Find the least square solution and optimal least square solution of the linear system

This is correct:

$$A^*A =\left(\begin{array}{rrr} 2 & -1 & 1 \\ -1 & 3 & 7 \\ 1 & 7 & 23 \end{array}\right)$$

Since you have a singular result, you will likely have infinite solutions.

Use Gaussian elimination to arrive at:

$$x_1 = \dfrac 25 - 2 x_3~, x_2 = -\dfrac 15 - 3x_3~, x_3 = \mbox{free variable}$$

For example, take $x_3 = \dfrac{1}{70}$,

You want the least-squares solution of $$ \left[\begin{array}{rrr}1 & 0 & 2 \\ 0 & 1 & 3 \\ -1 & 1 & 1 \\ 0 & -1 & -3 \end{array}\right]x =\left[\begin{array}{r}1 \\ 0 \\ 0 \\ 1\end{array}\right] $$ What this means is that you want to minimize the distance between the two sides. Let $c_{1}$, $c_{2}$, $c_{3}$ denote the column vectors of the coefficient matrix. The following is orthogonal to $c_1$: $$ c_{2}' = c_{2}-\frac{(c_2,c_1)}{(c_1,c_1)}c_1=c_2+\frac{1}{2}c_1 =\left[\begin{array}{c} 1/2 \\ 1 \\ 1/2 \\ -1 \end{array}\right] $$ And the following is orthogonal to $c_1$, $c_2$: $$ c_{3}'=c_3-\frac{(c_3,c_1)}{(c_1,c_1)}c_1 -\frac{(c_3,c_2')}{(c_2',c_2')}(c_1+\frac{1}{2}c_2) \\ = c_{3}-\frac{1}{2}c_1-\frac{15/2}{5/2}(c_2+\frac{1}{2}c_1) \\\ = c_{3}-2c_1 -3c_2 = \left[\begin{array}{c} 0\\0\\0\\0\end{array}\right]. $$ Now we know that $x_1=-2, x_2=-3, c_3=1$ is in the null space of the original problem, which makes the least squares solution non-unique. So we'll choose a particular least squares solution to minimize $x_1^{2}+x_2^{2}+x_3^{2}$. In other words, there are two minimization problems required to solve this problem.

Let $c_{4}$ denote the column vector on the right.
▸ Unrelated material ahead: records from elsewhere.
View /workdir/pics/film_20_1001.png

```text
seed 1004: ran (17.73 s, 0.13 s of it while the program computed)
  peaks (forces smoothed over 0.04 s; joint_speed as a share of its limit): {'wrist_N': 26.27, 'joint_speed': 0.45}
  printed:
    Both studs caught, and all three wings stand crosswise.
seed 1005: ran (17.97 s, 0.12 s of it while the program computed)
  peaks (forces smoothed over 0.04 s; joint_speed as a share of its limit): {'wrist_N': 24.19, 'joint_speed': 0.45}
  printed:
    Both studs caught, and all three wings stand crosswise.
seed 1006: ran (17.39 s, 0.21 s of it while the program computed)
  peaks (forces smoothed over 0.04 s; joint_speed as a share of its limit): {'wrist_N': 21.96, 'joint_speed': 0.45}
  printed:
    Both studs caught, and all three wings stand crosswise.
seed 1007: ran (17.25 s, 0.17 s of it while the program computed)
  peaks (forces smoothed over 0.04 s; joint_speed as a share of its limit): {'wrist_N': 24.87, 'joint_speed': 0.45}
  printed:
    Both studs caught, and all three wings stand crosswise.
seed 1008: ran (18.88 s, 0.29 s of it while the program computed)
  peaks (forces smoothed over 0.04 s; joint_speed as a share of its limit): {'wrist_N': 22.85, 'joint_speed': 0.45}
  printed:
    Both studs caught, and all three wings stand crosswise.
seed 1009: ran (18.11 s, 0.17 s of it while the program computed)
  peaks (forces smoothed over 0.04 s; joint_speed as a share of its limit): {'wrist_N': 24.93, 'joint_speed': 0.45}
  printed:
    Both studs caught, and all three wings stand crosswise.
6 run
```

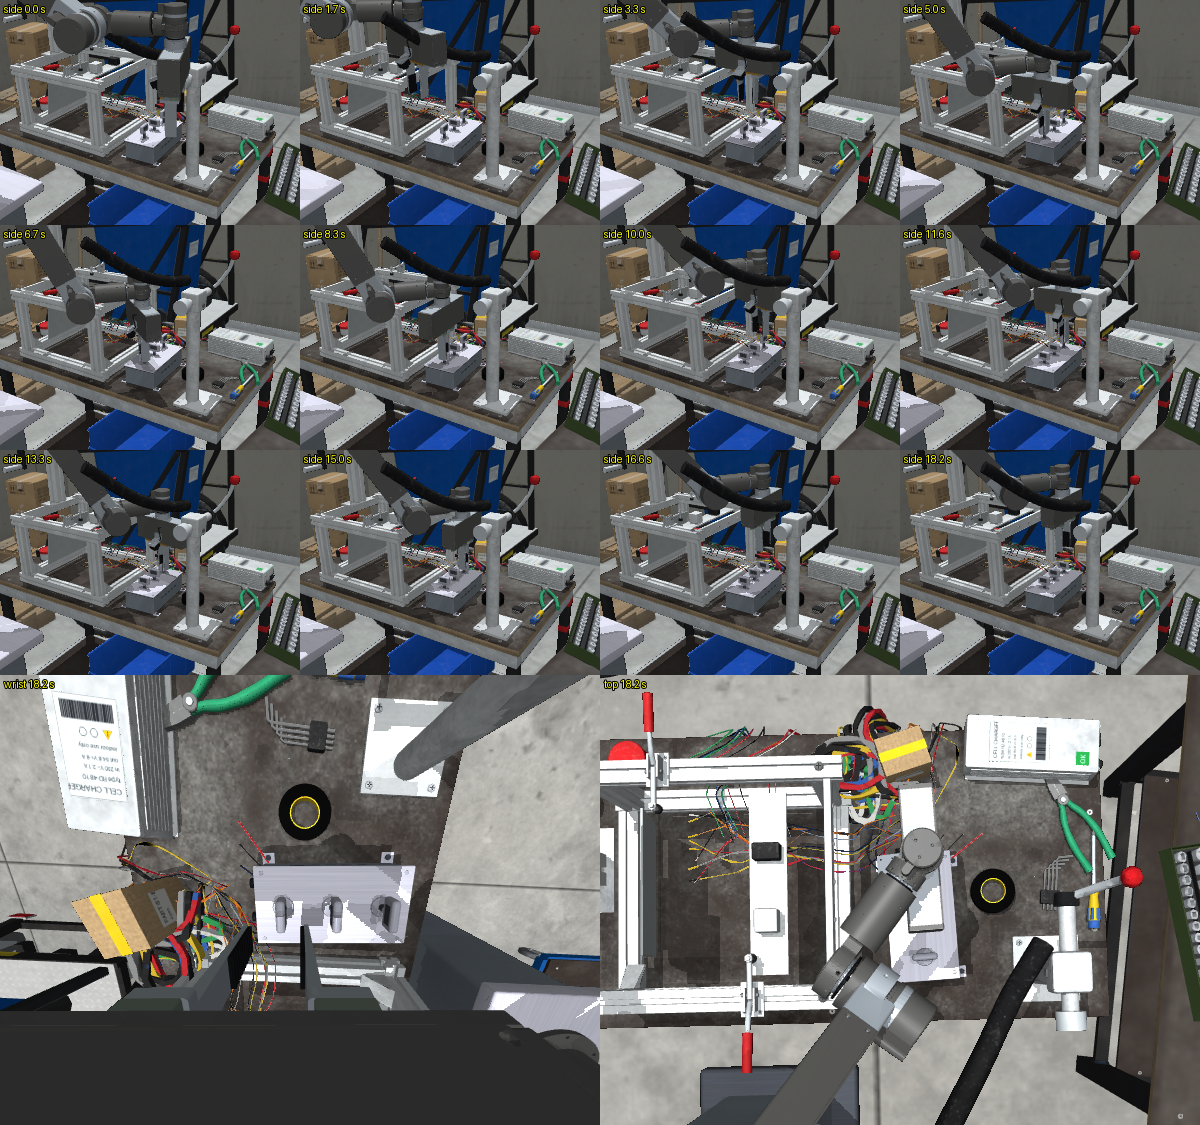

A best solution $x$ is where $$ c_{4} - \frac{(c_4,c_1)}{(c_1,c_1)}c_1-\frac{(c_4,c_2')}{(c_2',c_2')}(c_2+\frac{1}{2}c_1) \\ = c_4 -\frac{1}{2}c_1-\frac{-1/2}{5/2}(c_2+\frac{1}{2}c_1) \\ = c_4 -\frac{2}{5}c_1+\frac{1}{5}c_2. $$ Therefore, a least squares solution is $$ x = \left[\begin{array}{c}2/5 \\ -1/5 \\ 0\end{array}\right] $$ But we may vary this over the null space of the matrix $$ x=\left[\begin{array}{c}2/5 \\ -1/5 \\ 0\end{array}\right] +\alpha\left[\begin{array}{c}2 \\ 3 \\ -1\end{array}\right] $$ The solution vector of smallest length is where $\alpha$ is chosen so that the above is orthogonal to the second vector on the right: $$ x=\left[\begin{array}{c}2/5 \\ -1/5 \\ 0\end{array}\right]-\frac{1/5}{14}\left[\begin{array}{c}2 \\ 3 \\ -1\end{array}\right] = \left[\begin{array}{r}13/35 \\ -17/70 \\1/70\end{array}\right] $$

In order to find the 'best' solution out of those possible, I believe people use the singular value decomposition of $A$. The coefficient matrix ($n\times m$) is broken down into rotation ($m\times m$), scaling ($n\times m$), and second rotation ($n\times n$) matrices. In particular,

$$ A = VLU^* $$

where $U$ and $V$ are orthogonal matrices and the diagonal of $L$ holds the singular values of $A$ (see link). Then the 'pseudoinverse' of $A$ is formed by the product $U \tilde L V^*$ where $\tilde L$ is an $m\times n$ matrix whose diagonal zeros match those of $L$ and whose nonzero diagonal entries are the inverses of those in $L$. Apply the pseudoinverse matrix to the image vector $[1 ~~ 0 ~~ 0 ~~ 1]^T$ to find the least squares solution (the vector whose image under $A$ is closest to the desired image vector in euclidean distance).